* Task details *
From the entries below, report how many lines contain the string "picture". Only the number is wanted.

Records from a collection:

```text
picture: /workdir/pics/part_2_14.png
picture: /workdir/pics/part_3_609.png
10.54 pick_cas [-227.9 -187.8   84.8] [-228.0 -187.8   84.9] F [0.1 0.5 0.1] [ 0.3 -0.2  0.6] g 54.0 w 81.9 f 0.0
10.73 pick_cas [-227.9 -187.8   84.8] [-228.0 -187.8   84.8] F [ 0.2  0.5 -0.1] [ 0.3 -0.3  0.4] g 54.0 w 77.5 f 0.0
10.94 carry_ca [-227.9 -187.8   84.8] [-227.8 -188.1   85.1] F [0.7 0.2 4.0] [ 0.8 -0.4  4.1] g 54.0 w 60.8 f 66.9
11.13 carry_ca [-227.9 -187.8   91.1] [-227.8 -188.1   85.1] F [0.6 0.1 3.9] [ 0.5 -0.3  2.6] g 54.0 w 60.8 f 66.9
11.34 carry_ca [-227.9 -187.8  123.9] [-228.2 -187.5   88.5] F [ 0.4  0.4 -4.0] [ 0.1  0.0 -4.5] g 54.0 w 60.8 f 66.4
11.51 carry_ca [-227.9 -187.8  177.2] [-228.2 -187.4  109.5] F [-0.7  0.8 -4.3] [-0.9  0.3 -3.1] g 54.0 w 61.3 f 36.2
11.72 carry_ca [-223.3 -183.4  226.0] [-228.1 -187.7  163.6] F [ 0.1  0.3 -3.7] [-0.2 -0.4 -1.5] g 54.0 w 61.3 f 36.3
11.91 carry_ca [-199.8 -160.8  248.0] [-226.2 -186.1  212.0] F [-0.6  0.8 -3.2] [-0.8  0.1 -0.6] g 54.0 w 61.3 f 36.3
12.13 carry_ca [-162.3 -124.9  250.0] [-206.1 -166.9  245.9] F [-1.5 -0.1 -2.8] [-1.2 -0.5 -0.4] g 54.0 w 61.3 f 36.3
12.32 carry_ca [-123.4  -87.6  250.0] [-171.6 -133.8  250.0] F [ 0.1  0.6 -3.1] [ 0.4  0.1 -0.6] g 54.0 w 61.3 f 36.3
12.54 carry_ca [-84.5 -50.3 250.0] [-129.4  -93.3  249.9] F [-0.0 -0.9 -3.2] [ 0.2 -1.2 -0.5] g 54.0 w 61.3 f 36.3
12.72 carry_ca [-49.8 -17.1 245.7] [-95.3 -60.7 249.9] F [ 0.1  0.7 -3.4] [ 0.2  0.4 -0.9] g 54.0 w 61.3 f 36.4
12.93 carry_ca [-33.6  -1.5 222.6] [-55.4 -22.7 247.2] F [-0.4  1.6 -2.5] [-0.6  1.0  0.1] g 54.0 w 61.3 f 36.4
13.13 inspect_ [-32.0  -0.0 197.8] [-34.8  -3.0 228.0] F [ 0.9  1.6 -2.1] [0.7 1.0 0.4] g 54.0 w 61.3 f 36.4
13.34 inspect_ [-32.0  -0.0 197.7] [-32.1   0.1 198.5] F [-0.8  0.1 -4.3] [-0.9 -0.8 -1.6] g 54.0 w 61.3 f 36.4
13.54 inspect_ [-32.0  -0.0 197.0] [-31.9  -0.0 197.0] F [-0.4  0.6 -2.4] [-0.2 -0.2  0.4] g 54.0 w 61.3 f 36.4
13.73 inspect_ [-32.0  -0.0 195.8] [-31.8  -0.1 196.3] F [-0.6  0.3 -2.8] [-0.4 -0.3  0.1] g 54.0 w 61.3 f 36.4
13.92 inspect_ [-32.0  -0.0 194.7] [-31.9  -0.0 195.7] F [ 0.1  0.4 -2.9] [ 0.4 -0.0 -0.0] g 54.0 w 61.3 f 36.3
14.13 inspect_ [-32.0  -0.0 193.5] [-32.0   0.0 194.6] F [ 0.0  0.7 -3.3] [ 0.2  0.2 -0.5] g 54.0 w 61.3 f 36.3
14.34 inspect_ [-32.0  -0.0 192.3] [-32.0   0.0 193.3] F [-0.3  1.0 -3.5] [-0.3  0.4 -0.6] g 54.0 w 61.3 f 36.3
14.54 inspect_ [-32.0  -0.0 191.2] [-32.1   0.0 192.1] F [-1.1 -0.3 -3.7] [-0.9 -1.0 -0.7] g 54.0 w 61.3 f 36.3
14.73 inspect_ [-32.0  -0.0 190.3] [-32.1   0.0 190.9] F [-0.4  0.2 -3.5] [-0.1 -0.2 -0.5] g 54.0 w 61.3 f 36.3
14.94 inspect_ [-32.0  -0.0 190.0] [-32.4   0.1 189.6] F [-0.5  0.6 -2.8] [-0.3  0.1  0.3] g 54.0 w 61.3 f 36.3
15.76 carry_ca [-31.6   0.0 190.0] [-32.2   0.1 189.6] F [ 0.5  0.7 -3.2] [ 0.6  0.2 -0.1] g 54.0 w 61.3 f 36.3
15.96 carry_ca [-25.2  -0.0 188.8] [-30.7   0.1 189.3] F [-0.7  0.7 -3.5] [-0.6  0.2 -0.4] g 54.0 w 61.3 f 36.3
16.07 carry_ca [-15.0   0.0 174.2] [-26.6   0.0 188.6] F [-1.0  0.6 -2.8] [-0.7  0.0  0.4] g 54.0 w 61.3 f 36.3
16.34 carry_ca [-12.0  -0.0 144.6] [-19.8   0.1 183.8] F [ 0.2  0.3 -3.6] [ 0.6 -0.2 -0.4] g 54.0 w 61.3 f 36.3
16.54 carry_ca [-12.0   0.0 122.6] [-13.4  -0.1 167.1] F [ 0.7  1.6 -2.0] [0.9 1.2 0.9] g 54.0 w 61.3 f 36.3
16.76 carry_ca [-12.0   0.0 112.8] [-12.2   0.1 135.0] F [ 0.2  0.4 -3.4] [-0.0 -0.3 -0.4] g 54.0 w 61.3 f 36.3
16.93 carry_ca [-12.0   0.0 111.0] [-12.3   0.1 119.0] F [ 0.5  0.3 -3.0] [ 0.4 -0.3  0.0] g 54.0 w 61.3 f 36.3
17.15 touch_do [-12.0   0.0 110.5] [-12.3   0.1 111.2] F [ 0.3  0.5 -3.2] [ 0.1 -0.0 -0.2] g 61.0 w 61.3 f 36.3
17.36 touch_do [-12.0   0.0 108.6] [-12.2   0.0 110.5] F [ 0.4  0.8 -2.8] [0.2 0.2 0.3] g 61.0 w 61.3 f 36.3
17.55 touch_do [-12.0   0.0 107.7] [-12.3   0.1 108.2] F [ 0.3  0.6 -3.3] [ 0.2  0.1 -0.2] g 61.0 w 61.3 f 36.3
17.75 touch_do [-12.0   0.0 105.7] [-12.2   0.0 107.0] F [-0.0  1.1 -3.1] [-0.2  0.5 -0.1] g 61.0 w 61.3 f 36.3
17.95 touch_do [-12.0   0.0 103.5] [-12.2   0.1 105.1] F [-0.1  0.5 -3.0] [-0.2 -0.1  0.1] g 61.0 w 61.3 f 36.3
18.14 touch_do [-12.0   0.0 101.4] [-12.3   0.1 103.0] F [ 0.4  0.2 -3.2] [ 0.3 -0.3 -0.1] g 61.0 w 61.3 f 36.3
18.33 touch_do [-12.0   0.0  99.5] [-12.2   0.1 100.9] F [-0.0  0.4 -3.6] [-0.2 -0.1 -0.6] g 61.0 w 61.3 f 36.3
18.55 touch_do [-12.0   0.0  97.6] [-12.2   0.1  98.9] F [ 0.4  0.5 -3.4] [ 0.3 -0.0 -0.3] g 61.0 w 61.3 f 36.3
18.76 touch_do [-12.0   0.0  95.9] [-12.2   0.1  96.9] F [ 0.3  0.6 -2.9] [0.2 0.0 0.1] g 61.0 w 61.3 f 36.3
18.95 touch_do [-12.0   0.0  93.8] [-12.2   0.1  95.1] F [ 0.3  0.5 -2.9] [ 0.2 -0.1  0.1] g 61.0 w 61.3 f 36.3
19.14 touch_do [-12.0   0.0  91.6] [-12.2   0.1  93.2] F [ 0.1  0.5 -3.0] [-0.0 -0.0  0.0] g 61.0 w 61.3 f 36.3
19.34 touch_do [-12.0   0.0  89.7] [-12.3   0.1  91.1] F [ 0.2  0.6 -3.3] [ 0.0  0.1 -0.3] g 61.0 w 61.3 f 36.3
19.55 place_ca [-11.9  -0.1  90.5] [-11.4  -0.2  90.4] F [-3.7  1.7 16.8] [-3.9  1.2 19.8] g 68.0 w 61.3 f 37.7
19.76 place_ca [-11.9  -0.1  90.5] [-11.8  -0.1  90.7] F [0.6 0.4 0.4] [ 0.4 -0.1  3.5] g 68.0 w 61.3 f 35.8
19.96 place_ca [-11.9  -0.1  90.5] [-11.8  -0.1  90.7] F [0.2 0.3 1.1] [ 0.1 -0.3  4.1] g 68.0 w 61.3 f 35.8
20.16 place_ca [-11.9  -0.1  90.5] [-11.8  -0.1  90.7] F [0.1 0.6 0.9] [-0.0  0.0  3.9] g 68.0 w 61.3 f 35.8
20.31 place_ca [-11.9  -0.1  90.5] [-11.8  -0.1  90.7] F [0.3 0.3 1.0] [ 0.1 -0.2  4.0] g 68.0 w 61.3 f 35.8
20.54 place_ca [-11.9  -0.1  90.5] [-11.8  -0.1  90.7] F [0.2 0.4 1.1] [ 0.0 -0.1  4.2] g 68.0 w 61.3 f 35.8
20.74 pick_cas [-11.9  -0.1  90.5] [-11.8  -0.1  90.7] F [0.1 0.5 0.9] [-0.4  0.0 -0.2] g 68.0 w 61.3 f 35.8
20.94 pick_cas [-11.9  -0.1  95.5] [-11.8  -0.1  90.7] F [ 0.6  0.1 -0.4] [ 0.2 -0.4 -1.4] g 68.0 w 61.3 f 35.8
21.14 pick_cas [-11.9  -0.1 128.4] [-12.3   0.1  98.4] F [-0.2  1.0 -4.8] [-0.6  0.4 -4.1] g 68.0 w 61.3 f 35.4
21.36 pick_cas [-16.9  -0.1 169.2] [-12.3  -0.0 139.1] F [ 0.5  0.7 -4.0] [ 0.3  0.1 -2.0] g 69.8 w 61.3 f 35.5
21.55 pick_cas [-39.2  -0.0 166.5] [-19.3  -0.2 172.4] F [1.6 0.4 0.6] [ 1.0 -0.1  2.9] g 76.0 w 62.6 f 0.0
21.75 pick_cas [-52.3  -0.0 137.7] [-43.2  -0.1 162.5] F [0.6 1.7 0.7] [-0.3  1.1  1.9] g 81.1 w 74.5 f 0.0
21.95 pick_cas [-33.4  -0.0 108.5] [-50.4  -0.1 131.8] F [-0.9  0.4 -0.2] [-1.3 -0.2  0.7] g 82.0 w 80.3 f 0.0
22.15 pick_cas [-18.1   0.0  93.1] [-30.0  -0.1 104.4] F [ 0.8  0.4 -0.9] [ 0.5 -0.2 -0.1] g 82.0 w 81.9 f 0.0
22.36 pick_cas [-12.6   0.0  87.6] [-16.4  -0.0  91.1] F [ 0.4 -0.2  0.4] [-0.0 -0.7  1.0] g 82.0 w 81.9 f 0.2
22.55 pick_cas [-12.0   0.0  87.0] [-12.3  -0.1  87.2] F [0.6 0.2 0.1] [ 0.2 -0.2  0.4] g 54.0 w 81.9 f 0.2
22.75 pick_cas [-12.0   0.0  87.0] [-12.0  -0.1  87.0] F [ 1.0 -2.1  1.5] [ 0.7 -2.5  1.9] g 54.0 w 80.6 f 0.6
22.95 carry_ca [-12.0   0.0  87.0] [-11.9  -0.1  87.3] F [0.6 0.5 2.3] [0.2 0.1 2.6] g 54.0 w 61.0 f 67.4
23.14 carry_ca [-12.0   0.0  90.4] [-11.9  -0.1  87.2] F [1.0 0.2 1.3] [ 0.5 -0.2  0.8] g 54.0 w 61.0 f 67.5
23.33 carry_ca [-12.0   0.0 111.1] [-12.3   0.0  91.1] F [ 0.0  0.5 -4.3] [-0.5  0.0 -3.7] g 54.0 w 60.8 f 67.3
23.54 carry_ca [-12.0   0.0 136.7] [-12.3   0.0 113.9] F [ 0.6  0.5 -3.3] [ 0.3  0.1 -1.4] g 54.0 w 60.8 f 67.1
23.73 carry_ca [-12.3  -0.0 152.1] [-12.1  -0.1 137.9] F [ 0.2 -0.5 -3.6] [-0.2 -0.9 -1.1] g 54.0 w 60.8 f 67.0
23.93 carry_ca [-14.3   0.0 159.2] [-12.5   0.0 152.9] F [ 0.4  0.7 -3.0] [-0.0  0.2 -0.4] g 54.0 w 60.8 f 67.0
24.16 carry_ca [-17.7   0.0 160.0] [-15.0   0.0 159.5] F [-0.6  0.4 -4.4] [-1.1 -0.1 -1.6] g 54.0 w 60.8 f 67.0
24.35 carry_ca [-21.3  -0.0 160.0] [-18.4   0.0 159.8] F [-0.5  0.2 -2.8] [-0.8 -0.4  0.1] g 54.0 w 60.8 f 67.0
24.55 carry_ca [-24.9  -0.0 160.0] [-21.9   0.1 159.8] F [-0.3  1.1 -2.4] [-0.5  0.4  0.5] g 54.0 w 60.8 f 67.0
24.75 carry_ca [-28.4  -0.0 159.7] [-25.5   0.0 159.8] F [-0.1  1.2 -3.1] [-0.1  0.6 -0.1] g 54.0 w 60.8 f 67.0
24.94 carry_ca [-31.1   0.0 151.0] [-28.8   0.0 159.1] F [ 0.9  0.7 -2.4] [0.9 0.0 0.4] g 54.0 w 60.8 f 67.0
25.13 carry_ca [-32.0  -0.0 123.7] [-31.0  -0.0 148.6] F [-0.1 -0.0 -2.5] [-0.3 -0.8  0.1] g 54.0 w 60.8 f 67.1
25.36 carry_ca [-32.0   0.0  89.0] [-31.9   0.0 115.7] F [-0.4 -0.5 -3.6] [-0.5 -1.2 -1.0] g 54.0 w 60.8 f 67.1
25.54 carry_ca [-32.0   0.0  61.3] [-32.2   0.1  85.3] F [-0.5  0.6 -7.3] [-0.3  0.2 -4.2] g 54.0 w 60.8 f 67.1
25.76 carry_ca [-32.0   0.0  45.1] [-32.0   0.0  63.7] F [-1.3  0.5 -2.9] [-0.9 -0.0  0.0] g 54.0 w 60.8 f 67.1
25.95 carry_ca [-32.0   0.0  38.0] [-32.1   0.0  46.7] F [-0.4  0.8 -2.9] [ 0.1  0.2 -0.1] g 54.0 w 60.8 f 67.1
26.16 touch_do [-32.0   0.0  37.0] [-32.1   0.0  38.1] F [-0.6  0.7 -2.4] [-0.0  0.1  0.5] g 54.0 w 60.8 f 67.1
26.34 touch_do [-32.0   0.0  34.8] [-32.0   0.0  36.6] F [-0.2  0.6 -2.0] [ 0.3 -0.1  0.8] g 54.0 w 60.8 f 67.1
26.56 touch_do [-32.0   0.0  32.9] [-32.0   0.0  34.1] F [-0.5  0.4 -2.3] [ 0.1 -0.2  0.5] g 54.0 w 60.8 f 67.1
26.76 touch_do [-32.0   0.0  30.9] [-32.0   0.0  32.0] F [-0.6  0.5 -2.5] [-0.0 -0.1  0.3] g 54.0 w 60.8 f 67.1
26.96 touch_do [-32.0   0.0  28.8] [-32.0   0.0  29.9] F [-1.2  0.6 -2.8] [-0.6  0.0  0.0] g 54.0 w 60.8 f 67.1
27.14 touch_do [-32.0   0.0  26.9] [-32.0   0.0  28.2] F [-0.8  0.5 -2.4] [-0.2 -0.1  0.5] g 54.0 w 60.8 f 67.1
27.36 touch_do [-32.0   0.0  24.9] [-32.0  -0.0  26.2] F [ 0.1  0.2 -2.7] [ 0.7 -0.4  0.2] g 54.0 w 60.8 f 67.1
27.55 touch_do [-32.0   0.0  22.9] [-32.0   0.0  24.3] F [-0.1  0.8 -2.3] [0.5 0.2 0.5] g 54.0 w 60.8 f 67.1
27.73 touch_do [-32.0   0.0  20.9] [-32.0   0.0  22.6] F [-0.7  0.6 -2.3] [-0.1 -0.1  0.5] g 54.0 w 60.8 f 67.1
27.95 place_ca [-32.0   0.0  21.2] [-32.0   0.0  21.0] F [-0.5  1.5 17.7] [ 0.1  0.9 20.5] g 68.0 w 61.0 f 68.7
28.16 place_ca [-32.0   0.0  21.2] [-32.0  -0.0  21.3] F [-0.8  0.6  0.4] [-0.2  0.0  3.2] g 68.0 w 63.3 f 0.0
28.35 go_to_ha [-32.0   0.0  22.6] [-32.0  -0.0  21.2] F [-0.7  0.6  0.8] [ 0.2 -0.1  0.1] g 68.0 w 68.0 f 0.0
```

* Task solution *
2